Andrew Phelps – Not Niigata

Copyright Andrew Phelps, 2009 courtesy Kehrer Verlag Heidelberg

For my liking, Andrew Phelps’s introduction, printed on the inside book cover, places this entire photobook into an insightful context, “ But what does it mean to photograph with the pretense of documentation? I find it is easy to get caught up in chasing an illusion of what I think a place should look like: preconceptions are powerful and the quest to understand a place often leads to a greater misunderstanding. The best I can do is tell the story of my three weeks of traveling and responding visually to a place I don’t necessarily understand. It is the story of not understanding Niigata.”

As I have the opportunity to travel extensively to international locales, this photobook, and Phelps understanding of the limitations of someone who just drops in, resonances with me. Actually, I have similar feelings when I am traveling within Southern California through the Mexican, Vietnamese and other diverse micro cultural neighborhoods that populate our region. Cultural heritage, language and customs become more pronounced when traveling through Europe and for me, even more so to Asia, where I am unable to read their graphic language. I can recall being very disoriented on my first trip into China, where I was truly a stranger in a strange land.

Although the subject of Phelps’s photobook, Not Niigata, is about the Japanese city of Niigata, it is more about Phelps, the stranger who is in a strange land. Phelps is not Japanese, was not raised in Japan (born in the US) and currently resides with his family in Austria. Thus Phelps experiences and views Niigata unlike a person who was raised in Niigata, and who would call this home. The resulting color documentary style photographs are not Japanese in nature or spirit, but about a city seen by someone who is non-Japanese and is reacting to situations that are interesting unique to him.

To see what Phelps has framed and extracted from Niigata is interesting, odd, strange, different, mysterious, and also with familiar nuances. Stay in a similar philosophical introspection suggested by Phelps, mine are also observations by a non-resident of Niigata who is reading this photobook in Southern California. From this body of work, his narrative introduces us to a place that is in proximity to a sea-coast and mountain range, with an urban infrastructure and adjacent rural places.

One Phelps portrait is of a young boy, wearing sneakers, longish blue coat and what appears as a ball cap, holding a blue baseball mitt. A photograph that could be have been made in almost any city within the United States, but the background of buildings and urban setting, places this somewhere in Asia. The portrait has a slight presence of fill-in flash that creates further separation of the boy from the darker and slightly out-of-focus location background. The photograph investigates some unspoken connection and understanding between photographer and subject in a mutual interest of baseball, a popular sport in both Japan and the United States. It also alludes to an attempt at trying to understand Niigata by finding common ground.

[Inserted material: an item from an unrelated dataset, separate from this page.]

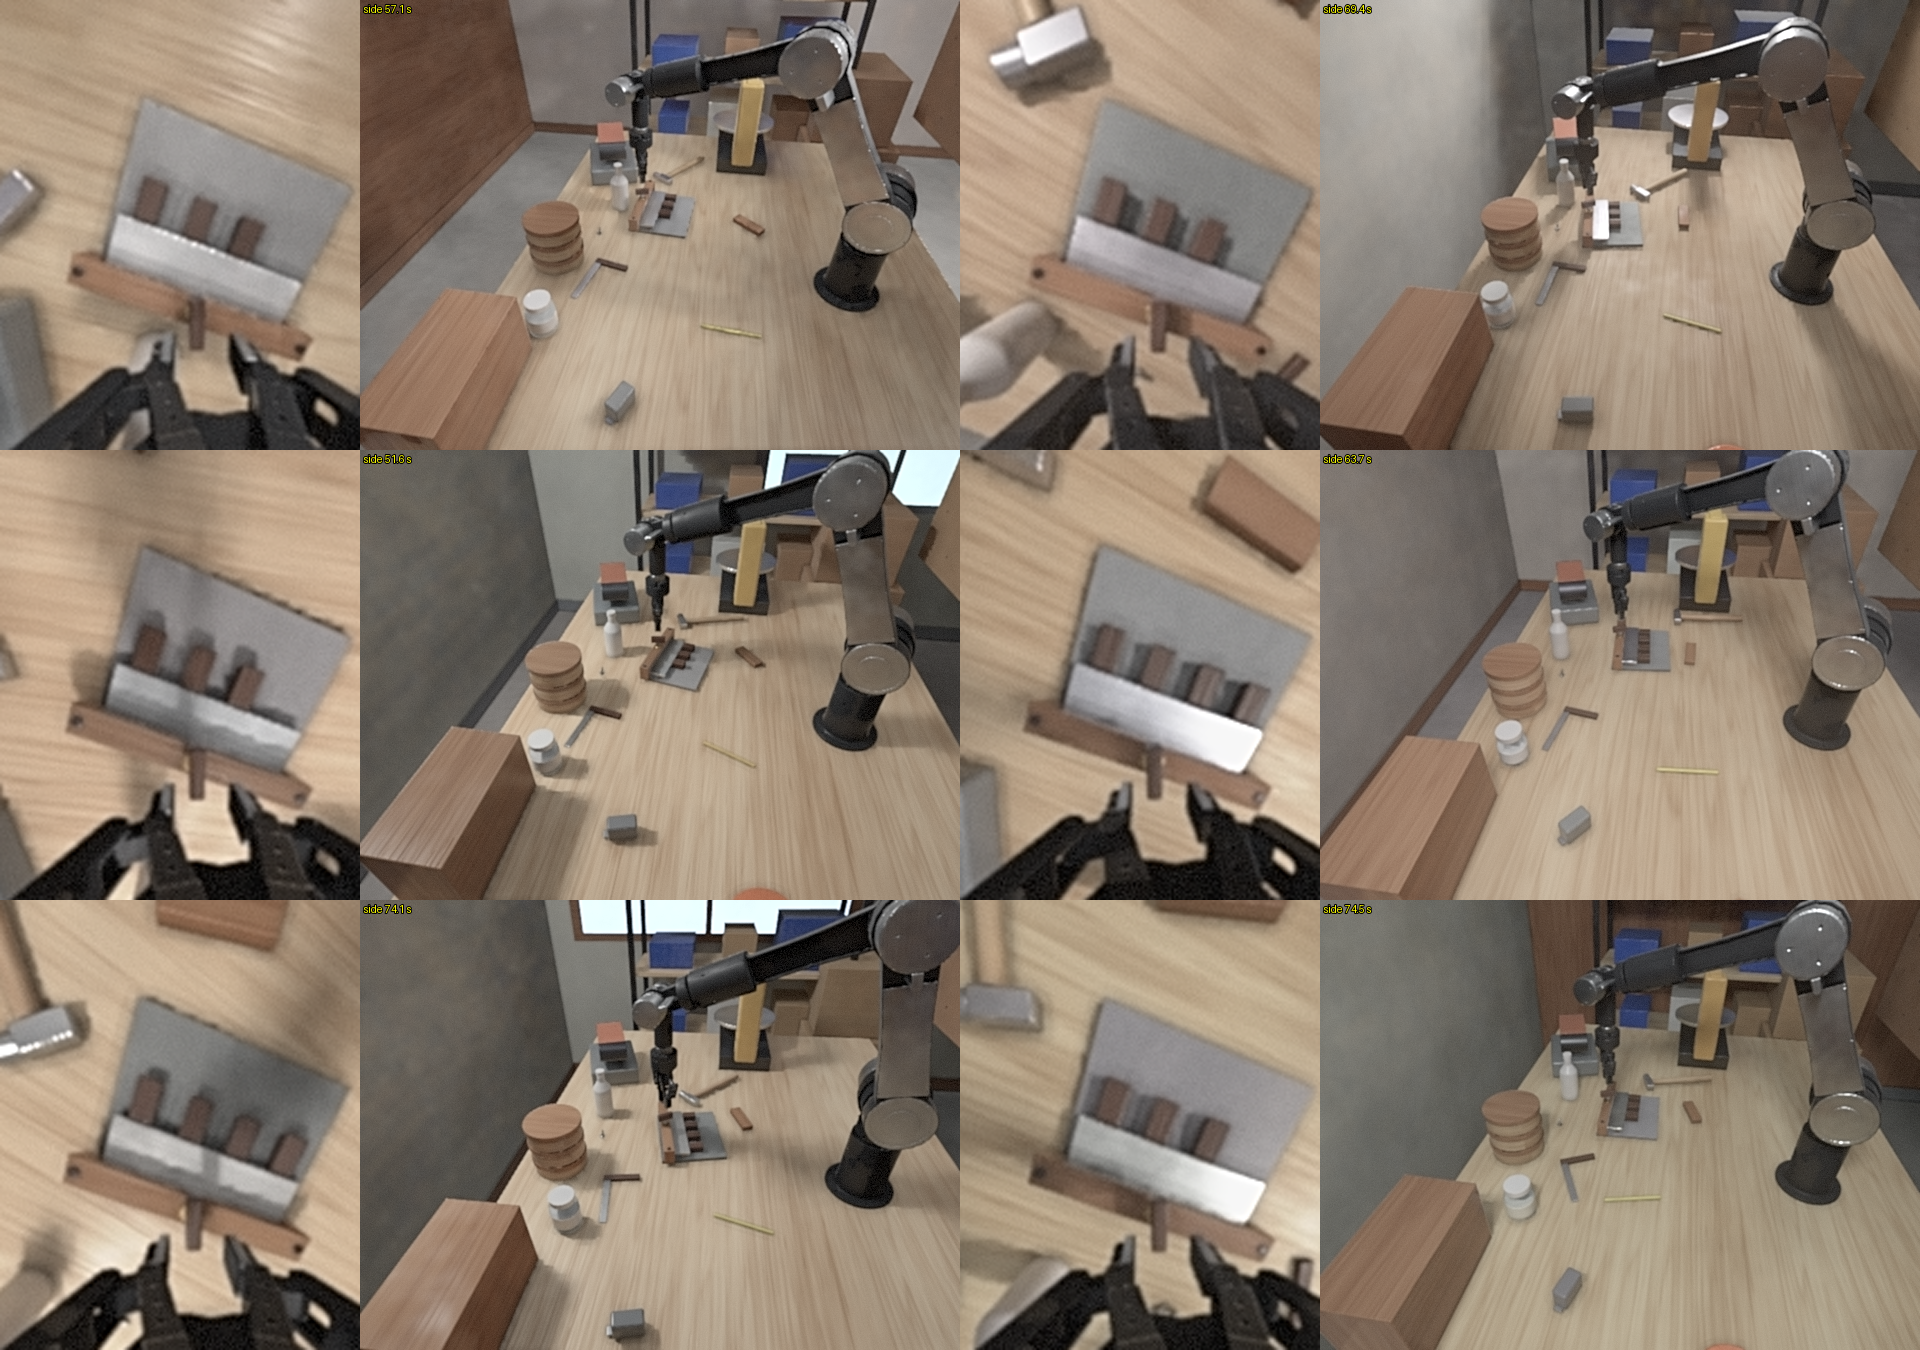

A group photograph, below, is very mysterious and strange. It begs the questions, who are these three individuals, why are they wearing the masks and these particular colors and what are they doing in this place? It seems apparent that they know that they are being watched and photographed and appear passive about the situation, not threatening or aggressive for being masked persons. The background environmental which frames this group portrait is also mysterious, with the appearance of the sea in the far back, and the group is surrounded with an odd assortment of wires, poles, buildings and small boats.

Phelps portrait of an older man who is sitting in water, appears beautiful and yet familiar with yet a hint of mystery. It immediately brings to mind the portraits of Mona Kuhn; the tonal range of the colors, the mysterious abstract reflective colors and shapes. The foreground and background are soft and out of focus, with a contemplative and passive person sandwiched between. The eyes of the older man are averted and the photograph appears serene and peaceful.

Another aspect of Phelps narrative is the homogenization of global societies. The differences between a city in Austria, US and Japan have become less and less pronounced. The uniqueness of a city like Niigata is dwindling. The clothing and dress of the individuals in Phelps portraits seems familiar. Global brand logos, such as Starbucks, KFC, McDonalds and Burger King, have become ubiquitousness and are found everywhere.

Phelps also indirectly raises a question, which photographs can capture the essence of a place, that can render a social and cultural group on a two-dimensional page? We see the organization infrastructure, interior spaces, the topological constructs of faces, objects that are collected and utilized. Does the photograph explain why, how and for what purpose these objects and places exist and are utilized? The photograph can only testify that for a brief moment in time that these objects were in a place, and then the story is now ours to frame and ponder and if Phelps is correct, still not understand.

The artist statement is in English on the front cover liner, and Japanese on the back cover liner, the color photographs are unvarnished on a nice luster paper.